The first few months following a death are a time when grieving friends and relatives need you most. Let them know that your support did not end with the funeral.

While talking to someone in a state of grief can be uncomfortable, don't let discomfort prevent you from reaching out. You might not know exactly what to say or what to do, but that's okay; you don't need to have answers or give advice. While you can't take away the pain of the loss, you can give much-needed comfort and support just by keeping in touch and listening when they want to talk.

It's difficult for many grieving people to ask for help. They might feel guilty about receiving so much attention, or may be too depressed to ask for help. You can make it easier for them by making specific suggestion such as, "I'm going shopping this afternoon. Do you need anything?" or "I've made stew for dinner. I'd like to drop by and bring you some. Would that be okay?"

There are many other practical ways you might be able to help, such as:

  • Filling out forms or making phone calls
  • Helping clean out their loved one's closet
  • Running errands
  • Driving them to an appointment
  • Taking them for a walk
  • Inviting them to lunch or a movie
  • Spending time together doing a fun activity (card game, puzzle, art project)

You can also give an open invitation by saying, "Let me know what I can do," which may make a grieving person feel more comfortable about asking for help. Be careful not to be pushy; allow them to decide what's best for them. Never pressure someone into an activity for which they don't feel ready.

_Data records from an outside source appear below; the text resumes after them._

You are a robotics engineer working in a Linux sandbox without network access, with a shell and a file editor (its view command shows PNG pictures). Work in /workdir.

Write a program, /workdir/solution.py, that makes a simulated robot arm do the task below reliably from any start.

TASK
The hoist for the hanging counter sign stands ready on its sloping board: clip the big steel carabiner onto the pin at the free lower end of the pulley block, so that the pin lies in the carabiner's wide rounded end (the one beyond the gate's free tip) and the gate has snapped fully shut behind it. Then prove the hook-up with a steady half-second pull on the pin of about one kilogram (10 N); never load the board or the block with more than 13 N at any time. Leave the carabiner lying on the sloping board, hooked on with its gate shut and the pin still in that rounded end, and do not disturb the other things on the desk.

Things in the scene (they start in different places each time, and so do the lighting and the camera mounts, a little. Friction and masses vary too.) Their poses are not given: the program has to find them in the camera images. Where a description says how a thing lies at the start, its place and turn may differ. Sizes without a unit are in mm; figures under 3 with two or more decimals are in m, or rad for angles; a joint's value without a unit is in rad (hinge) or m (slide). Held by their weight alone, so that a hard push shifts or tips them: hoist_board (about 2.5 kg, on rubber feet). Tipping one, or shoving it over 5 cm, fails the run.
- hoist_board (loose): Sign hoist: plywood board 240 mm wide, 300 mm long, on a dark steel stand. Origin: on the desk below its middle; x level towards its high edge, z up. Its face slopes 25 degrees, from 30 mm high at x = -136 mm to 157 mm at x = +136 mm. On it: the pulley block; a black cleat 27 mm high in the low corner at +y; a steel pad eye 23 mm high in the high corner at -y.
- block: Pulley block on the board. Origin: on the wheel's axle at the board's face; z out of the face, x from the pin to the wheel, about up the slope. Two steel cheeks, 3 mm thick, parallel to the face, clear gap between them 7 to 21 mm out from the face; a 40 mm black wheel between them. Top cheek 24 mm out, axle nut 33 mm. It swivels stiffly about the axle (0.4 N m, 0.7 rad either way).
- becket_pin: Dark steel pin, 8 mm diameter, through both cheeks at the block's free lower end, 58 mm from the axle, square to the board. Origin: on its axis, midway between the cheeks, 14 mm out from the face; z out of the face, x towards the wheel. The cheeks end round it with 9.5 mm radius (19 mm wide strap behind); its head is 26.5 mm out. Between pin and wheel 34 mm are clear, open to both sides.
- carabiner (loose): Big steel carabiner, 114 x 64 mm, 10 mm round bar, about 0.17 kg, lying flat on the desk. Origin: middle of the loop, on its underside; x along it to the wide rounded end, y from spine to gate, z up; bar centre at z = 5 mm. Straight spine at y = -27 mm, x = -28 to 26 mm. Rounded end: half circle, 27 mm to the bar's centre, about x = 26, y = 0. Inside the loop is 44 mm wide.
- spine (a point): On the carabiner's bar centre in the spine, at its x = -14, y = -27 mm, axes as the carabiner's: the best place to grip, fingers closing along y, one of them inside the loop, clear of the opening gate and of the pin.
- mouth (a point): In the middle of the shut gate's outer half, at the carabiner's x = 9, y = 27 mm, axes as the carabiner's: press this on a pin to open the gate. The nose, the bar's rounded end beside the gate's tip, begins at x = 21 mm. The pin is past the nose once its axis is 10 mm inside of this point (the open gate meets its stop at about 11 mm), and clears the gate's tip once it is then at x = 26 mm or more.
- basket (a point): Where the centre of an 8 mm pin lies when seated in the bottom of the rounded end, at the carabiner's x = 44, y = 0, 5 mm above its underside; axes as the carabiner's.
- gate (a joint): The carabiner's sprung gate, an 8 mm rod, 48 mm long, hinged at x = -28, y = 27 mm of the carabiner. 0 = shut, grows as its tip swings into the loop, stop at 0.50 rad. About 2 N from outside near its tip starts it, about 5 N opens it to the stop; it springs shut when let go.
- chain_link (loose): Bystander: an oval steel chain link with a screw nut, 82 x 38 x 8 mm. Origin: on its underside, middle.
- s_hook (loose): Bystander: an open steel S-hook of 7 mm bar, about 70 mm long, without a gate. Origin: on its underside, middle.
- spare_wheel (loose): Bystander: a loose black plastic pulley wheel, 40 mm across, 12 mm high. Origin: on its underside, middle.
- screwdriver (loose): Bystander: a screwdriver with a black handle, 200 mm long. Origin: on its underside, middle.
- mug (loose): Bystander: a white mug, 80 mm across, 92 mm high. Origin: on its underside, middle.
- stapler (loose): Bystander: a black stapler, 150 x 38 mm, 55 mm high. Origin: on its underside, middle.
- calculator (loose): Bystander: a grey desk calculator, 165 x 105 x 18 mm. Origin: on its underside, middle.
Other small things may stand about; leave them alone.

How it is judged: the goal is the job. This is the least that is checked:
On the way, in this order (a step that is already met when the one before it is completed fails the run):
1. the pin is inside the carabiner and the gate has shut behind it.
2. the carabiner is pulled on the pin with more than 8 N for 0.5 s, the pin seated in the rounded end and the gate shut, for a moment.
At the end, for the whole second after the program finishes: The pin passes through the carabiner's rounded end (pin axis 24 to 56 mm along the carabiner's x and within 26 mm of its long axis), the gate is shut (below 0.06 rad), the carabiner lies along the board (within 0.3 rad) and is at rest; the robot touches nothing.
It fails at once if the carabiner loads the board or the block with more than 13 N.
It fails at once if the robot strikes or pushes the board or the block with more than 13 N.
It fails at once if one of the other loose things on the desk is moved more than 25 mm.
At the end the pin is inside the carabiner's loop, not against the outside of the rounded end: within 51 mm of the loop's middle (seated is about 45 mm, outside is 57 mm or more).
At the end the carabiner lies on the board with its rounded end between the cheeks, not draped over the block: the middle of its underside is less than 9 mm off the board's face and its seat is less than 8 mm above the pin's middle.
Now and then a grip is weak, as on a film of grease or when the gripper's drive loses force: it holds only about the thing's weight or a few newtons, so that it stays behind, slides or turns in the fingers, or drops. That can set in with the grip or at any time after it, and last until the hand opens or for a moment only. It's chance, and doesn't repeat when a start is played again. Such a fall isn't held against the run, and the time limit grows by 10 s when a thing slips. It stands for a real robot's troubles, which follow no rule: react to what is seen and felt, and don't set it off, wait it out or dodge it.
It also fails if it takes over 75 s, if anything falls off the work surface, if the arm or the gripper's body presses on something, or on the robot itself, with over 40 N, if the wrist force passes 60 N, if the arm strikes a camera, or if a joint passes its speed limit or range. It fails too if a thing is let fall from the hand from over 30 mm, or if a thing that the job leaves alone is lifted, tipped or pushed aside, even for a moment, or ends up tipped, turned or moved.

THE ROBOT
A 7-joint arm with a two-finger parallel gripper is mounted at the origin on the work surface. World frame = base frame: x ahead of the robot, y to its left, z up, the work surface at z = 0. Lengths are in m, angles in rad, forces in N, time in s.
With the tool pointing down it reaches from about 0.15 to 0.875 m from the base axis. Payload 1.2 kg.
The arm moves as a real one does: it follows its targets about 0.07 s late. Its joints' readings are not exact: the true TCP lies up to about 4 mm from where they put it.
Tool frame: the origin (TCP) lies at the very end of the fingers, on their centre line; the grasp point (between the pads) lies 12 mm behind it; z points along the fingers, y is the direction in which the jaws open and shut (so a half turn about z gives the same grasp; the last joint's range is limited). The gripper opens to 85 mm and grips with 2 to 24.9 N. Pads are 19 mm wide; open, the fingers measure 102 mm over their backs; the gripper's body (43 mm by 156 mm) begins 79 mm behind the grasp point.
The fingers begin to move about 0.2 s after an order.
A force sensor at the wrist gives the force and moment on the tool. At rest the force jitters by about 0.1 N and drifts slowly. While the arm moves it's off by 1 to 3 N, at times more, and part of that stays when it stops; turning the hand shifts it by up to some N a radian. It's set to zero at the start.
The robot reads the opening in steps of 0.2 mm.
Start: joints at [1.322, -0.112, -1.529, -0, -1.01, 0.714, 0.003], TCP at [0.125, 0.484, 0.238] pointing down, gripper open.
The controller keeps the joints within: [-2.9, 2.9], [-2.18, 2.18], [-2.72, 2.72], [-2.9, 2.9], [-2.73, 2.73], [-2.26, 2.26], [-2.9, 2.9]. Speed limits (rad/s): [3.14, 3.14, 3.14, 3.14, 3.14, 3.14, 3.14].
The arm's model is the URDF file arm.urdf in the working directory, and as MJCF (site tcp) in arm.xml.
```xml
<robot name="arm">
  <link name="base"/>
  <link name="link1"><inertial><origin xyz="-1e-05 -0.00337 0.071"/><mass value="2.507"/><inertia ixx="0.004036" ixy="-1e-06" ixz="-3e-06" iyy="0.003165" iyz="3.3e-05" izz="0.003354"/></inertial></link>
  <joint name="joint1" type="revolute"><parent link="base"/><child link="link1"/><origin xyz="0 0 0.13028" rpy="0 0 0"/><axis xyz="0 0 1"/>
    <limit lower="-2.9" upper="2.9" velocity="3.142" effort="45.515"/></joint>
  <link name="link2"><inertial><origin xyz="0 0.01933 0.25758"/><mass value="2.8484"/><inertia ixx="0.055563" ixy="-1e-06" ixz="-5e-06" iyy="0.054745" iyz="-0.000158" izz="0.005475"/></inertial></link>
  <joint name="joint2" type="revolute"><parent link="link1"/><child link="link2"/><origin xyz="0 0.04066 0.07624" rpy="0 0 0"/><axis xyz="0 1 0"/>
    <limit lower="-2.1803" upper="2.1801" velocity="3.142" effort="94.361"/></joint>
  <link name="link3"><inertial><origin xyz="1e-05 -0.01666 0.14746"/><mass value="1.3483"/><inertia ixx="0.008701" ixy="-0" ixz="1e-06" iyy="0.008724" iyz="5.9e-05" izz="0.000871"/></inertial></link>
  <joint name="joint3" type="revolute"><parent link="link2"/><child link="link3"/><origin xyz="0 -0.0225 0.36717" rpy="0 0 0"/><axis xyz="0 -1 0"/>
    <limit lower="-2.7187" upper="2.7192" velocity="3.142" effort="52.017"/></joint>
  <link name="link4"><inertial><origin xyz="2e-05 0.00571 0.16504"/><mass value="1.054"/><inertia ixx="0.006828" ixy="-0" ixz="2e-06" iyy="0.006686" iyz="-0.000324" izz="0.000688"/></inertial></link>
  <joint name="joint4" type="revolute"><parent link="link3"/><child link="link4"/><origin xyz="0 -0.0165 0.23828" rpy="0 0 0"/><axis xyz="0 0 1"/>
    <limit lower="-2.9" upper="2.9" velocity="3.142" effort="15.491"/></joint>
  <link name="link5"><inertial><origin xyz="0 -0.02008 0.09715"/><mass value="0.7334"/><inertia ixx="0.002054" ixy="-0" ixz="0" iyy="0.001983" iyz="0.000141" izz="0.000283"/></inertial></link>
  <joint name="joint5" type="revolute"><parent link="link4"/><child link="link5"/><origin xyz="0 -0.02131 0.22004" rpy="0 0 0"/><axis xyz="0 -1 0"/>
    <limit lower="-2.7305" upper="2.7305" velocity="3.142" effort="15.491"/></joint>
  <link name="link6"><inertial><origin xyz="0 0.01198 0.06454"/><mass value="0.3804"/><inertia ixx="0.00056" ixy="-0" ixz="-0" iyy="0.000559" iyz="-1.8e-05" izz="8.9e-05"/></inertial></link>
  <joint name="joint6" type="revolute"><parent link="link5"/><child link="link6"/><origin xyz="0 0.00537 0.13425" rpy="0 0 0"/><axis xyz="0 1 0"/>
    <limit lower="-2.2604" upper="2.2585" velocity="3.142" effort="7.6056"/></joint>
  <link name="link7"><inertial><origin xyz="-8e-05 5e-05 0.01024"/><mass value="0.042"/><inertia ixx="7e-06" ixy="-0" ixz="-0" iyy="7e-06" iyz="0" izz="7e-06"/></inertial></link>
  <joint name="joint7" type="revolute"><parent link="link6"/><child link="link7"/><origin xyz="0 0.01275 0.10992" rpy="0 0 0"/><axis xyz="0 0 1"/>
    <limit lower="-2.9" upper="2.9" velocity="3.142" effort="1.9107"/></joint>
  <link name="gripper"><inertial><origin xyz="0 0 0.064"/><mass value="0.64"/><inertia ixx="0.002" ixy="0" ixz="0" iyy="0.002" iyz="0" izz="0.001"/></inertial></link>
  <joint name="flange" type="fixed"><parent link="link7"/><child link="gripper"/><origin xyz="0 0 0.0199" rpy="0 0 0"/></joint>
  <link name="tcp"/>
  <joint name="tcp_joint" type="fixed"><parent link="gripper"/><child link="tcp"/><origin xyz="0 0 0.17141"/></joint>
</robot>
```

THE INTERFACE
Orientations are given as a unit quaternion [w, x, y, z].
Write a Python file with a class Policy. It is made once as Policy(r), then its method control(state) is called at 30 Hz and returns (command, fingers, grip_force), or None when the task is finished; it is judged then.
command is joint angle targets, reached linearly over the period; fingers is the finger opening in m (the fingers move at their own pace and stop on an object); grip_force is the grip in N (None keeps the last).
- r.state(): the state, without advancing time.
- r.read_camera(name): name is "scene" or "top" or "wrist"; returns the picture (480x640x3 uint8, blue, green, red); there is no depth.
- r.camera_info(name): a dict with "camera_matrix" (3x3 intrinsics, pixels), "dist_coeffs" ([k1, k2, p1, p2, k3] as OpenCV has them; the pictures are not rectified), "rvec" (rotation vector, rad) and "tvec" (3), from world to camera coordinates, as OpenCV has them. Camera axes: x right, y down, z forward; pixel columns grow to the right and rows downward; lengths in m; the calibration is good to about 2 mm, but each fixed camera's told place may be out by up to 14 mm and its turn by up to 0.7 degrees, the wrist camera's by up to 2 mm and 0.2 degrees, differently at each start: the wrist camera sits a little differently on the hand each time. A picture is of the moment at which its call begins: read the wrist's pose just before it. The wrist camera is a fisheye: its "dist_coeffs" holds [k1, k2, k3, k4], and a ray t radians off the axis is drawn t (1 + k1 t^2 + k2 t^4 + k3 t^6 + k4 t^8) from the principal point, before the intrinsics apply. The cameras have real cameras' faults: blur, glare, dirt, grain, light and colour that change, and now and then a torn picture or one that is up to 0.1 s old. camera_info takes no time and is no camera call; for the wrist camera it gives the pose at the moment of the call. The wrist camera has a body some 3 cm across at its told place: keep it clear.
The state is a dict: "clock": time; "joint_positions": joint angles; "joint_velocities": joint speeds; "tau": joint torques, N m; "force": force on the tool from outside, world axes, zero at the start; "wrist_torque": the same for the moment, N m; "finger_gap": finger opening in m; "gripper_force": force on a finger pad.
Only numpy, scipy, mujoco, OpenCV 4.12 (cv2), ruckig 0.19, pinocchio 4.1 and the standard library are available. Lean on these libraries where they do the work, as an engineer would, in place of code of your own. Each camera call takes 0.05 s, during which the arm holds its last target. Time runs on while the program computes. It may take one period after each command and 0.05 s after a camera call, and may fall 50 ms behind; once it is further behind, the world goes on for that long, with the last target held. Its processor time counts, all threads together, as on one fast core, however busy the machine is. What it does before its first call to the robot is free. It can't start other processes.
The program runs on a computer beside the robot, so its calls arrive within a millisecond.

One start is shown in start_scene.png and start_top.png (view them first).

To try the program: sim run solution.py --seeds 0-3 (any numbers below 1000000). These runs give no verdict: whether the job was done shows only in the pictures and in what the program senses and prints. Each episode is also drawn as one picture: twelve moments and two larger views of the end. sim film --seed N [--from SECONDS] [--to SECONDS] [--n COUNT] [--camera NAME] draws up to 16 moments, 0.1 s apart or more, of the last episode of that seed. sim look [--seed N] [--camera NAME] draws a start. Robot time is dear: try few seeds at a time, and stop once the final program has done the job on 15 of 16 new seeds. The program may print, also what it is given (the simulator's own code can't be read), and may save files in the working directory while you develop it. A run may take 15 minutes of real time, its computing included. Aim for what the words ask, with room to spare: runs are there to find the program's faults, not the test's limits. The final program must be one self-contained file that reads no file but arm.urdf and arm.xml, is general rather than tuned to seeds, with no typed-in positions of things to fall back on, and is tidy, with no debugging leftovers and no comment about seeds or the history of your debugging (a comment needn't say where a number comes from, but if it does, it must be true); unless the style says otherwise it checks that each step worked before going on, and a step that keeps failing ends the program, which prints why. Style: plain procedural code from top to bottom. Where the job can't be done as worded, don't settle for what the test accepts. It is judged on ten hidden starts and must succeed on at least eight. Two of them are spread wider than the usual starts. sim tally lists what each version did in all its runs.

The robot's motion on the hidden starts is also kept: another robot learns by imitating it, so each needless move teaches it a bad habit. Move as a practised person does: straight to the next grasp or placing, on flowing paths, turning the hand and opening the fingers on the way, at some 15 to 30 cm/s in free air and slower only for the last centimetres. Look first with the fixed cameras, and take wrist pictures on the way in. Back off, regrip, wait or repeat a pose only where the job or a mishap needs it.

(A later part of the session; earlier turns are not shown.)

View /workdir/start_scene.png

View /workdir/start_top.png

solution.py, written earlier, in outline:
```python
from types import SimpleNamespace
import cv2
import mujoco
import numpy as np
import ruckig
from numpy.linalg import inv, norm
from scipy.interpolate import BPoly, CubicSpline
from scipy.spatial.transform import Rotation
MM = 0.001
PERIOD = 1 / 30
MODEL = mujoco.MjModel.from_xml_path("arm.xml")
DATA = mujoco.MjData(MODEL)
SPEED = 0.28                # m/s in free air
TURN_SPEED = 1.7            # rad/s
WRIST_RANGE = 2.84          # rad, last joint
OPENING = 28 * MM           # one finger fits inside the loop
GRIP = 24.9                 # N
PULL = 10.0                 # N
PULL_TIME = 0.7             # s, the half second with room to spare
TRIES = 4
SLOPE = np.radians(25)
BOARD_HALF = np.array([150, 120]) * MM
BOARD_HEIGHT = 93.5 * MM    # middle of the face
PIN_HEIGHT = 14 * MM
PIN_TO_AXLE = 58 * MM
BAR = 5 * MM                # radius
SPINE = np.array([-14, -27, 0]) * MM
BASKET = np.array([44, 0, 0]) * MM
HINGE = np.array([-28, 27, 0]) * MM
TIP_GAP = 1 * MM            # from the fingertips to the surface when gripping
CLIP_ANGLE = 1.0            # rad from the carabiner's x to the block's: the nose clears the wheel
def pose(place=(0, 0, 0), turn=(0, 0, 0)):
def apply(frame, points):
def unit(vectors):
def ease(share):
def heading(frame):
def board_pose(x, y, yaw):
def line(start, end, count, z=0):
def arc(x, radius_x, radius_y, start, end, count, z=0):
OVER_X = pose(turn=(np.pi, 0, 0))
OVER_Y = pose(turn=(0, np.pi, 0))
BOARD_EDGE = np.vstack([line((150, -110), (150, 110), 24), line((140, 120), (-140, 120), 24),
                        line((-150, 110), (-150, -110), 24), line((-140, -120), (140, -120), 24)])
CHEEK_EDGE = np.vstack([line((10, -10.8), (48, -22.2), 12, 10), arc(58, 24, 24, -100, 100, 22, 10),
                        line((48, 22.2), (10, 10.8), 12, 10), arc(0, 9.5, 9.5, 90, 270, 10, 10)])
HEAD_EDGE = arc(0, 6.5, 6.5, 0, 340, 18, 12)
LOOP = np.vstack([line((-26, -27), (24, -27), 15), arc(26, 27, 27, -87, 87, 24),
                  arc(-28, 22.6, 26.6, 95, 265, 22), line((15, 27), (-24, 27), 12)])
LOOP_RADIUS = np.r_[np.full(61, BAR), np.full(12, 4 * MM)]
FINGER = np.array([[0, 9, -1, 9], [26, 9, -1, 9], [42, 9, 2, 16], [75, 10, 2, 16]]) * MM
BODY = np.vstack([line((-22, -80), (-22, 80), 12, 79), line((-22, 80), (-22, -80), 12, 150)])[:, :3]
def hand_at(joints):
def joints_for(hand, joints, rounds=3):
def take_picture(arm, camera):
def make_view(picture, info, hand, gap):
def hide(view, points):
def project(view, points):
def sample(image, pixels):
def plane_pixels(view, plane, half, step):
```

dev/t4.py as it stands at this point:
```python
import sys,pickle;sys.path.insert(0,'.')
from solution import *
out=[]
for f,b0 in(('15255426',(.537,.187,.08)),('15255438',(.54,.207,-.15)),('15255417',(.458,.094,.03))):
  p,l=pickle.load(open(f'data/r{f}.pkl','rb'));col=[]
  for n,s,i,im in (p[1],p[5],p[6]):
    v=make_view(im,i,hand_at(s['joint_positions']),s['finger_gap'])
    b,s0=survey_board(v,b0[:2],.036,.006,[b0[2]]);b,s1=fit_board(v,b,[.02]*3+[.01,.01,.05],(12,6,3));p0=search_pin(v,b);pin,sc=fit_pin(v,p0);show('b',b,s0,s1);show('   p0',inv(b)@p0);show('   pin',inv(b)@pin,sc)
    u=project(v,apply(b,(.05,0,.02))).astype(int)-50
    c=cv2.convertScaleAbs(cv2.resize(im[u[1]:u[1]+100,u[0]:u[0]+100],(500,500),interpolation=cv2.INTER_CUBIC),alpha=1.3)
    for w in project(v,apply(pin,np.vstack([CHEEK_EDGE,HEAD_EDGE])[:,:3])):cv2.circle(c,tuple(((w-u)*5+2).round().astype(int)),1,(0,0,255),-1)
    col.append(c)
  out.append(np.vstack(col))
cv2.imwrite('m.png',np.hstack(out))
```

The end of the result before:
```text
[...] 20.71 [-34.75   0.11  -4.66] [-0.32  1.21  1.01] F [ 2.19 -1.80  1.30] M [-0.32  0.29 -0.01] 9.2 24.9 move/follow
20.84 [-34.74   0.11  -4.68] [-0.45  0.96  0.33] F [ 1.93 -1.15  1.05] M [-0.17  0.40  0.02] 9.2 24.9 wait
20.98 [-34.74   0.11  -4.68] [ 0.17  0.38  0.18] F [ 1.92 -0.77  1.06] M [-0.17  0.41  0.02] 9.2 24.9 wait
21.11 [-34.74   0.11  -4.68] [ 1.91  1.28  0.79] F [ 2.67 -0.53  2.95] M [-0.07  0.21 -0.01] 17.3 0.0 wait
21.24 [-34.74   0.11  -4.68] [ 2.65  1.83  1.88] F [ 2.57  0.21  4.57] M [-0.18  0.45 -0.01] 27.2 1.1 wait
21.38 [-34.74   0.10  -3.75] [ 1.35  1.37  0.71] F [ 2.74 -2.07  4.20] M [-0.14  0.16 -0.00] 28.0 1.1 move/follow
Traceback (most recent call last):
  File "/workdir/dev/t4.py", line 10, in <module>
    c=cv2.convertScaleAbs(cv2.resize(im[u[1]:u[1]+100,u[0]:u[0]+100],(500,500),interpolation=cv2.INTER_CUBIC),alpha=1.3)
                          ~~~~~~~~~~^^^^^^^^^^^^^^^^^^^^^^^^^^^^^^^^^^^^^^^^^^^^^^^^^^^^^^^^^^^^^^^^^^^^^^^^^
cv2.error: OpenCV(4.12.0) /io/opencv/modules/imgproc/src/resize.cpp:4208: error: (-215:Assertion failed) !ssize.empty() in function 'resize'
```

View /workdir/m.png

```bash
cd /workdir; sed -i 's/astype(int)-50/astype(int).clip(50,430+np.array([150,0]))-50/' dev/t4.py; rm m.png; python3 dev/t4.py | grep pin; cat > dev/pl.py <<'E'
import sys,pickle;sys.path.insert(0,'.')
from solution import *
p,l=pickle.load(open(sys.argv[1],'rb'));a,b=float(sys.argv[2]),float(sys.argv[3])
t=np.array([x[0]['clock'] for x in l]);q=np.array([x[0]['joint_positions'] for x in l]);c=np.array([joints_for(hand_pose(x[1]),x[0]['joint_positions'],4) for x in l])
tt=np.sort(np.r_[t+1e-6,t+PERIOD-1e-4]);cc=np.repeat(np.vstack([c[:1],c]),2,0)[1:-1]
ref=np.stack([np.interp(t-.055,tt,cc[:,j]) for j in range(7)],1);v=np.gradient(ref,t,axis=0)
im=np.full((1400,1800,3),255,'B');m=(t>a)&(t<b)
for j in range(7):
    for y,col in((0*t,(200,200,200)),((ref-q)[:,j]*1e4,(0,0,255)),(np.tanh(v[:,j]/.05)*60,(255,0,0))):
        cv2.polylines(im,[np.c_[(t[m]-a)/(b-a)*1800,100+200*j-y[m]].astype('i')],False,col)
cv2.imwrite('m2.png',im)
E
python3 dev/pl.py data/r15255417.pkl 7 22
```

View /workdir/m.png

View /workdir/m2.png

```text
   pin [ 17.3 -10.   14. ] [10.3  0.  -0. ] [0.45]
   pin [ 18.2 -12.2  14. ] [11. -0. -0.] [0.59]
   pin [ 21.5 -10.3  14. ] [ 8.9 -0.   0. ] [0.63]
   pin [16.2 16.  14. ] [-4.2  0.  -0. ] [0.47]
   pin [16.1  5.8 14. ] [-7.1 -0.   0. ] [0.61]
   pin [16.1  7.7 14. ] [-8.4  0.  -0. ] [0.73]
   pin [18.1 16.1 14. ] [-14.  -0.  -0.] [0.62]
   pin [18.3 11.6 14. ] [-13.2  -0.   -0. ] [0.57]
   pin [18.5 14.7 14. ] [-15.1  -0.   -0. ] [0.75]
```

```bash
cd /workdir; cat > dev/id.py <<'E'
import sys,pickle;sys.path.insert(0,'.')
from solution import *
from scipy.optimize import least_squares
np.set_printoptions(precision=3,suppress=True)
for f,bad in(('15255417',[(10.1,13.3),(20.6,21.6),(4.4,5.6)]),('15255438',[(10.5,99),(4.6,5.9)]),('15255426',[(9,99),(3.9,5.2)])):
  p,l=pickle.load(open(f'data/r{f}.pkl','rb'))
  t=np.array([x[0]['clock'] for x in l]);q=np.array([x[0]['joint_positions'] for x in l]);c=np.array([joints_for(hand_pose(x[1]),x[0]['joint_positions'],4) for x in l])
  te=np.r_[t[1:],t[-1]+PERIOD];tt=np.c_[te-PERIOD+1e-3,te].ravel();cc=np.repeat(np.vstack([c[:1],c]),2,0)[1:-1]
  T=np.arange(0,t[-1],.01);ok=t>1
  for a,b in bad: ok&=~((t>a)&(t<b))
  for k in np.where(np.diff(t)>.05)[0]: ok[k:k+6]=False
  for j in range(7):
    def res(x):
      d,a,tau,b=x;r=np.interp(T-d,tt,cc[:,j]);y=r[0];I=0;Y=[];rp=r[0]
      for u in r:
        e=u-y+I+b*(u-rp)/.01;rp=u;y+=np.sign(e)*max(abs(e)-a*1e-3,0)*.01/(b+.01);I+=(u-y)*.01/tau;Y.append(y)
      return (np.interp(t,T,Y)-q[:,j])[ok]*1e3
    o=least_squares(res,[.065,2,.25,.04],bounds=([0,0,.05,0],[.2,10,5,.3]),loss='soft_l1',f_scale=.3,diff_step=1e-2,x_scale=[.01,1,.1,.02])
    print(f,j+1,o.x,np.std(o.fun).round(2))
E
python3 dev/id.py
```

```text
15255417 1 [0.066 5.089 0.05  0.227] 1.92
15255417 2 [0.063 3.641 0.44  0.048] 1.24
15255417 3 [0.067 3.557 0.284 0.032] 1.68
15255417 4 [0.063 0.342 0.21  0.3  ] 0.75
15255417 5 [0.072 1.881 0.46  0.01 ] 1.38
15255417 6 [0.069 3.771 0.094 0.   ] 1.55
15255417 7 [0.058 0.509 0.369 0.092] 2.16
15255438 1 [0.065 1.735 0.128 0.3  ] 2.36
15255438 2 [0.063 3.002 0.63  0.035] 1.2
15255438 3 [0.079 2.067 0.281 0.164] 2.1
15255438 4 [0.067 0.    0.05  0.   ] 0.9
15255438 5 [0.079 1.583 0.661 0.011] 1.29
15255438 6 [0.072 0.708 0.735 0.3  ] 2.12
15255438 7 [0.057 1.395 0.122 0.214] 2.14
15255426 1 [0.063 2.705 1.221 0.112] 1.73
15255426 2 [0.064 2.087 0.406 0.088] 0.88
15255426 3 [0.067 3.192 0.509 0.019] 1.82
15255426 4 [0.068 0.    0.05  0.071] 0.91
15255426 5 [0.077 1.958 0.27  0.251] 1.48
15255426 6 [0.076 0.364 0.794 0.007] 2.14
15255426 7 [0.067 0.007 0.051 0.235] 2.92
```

In the weeks and months after the loss, you may feel you should avoid using the name of the deceased so you don't cause any more sadness. This is not necessary; family and friends need to know their loved one is still remembered. By mentioning the name, you'll let them know they're on your mind too, and create an opening if they want to talk.

Be aware that certain events and days of the year, like holidays, birthdays and anniversaries, can be very difficult, so be sensitive to these times. Let the person know you are aware of the special day and that you're thinking of them. Ask whether they'd like company, or prefer to be alone. It's thoughtful acts like this that let them know they're not alone.

The pain of losing someone close never goes away, but the love and support of friends and family can make it more bearable and even help them move on.